María Alejandra González-GonzálezHammed AlemansourMohammad MaroufiMustafa Bulut CoskunDavid Anderson LloydS O Reza MoheimaniMario I Romero-Ortega
Published in: bioRxiv : the preprint server for biology (2023)
The biomechanics of peripheral nerves are determined by the blood-nerve barrier (BNB), together with the epineural barrier, extracellular matrix, and axonal composition, which maintain structural and functional stability. These elements are often ignored in the fabrication of penetrating devices, and the implant process is traumatic due to the mechanical distress, compromising the function of neuroprosthesis for sensory-motor restoration in amputees. Miniaturization of penetrating interfaces offers the unique opportunity of decoding individual nerve fibers associated to specific functions, however, a main issue for their implant is the lack of high-precision standardization of insertion forces.
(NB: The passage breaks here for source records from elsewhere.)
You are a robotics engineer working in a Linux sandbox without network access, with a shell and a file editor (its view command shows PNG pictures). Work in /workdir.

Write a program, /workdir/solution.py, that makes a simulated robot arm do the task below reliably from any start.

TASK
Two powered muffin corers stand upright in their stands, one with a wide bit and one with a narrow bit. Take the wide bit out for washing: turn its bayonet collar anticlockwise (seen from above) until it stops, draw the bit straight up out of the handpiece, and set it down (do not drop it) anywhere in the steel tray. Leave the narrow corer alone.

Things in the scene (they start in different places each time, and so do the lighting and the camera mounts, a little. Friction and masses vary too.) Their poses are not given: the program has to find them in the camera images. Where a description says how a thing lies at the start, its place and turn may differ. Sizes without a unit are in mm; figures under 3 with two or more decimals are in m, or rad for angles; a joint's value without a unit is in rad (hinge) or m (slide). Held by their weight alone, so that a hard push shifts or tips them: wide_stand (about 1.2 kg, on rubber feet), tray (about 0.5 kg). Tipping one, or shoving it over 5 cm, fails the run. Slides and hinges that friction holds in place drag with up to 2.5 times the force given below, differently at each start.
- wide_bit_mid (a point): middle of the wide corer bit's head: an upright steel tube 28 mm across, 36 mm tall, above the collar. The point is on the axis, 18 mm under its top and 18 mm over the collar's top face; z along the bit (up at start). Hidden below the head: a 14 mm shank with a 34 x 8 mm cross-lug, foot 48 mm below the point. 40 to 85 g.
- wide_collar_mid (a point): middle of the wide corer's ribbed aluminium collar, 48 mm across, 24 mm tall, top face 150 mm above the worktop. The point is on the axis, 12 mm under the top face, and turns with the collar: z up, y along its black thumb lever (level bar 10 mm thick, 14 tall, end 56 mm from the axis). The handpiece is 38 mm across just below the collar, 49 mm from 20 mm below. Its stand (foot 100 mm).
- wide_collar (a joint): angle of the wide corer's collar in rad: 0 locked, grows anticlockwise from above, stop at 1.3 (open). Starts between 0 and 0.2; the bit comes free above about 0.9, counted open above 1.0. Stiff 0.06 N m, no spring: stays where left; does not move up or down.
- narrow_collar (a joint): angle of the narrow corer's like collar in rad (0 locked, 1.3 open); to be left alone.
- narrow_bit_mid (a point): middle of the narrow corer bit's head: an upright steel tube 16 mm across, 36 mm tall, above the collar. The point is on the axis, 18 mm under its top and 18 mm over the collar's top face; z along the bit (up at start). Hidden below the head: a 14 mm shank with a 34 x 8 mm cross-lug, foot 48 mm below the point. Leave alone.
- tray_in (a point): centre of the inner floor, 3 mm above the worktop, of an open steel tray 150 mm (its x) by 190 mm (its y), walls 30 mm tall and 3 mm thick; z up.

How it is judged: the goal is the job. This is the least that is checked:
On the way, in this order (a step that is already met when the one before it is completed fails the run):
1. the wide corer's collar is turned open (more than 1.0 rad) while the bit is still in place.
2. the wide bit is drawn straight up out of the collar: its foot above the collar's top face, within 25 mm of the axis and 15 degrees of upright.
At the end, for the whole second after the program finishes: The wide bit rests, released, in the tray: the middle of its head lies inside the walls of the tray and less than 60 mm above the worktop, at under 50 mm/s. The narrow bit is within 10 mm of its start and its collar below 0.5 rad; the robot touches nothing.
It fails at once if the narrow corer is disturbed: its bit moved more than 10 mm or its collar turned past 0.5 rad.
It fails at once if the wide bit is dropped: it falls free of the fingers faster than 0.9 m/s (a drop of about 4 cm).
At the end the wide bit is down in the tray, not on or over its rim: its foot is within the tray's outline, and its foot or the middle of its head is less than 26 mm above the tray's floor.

Current automatized electromechanical force sensors are available; however, their sensitivity and range amplitude are limited (i.e. mN), and have been tested only in-vitro . We previously developed a high-precision bi-directional micro-electromechanical force sensor, with a closed-loop mechanism (MEMS-CLFS), that while measuring with high-precision (-211.7μN to 211.5μN with a resolution of 4.74nN), can be used in alive animal. Our technology has an on-chip electrothermal displacement sensor with a shuttle beam displacement amplification mechanism, for large range and high-frequency resolution (dynamic range of 92.9 dB), which eliminates the adverse effect of flexural nonlinearity measurements, observed with other systems, and reduces the mechanical impact on delicate biological tissue. In this work, we use the MEMS-CLFS for in-vivo bidirectional measurement of biomechanics in somatic and autonomic nerves. Furthermore we define the mechanical implications of irrigation and collagen VI in the BNB, which is different for both autonomic and somatic nerves (∼ 8.5-8.6 fold density of collagen VI and vasculature CD31+ in the VN vs ScN). This study allowed us to create a mathematical approach to predict insertion forces. Our data highlights the necessity of nerve-customization forces to prevent injury when implanting interfaces, and describes a high precision MEMS technology and mathematical model for their measurements.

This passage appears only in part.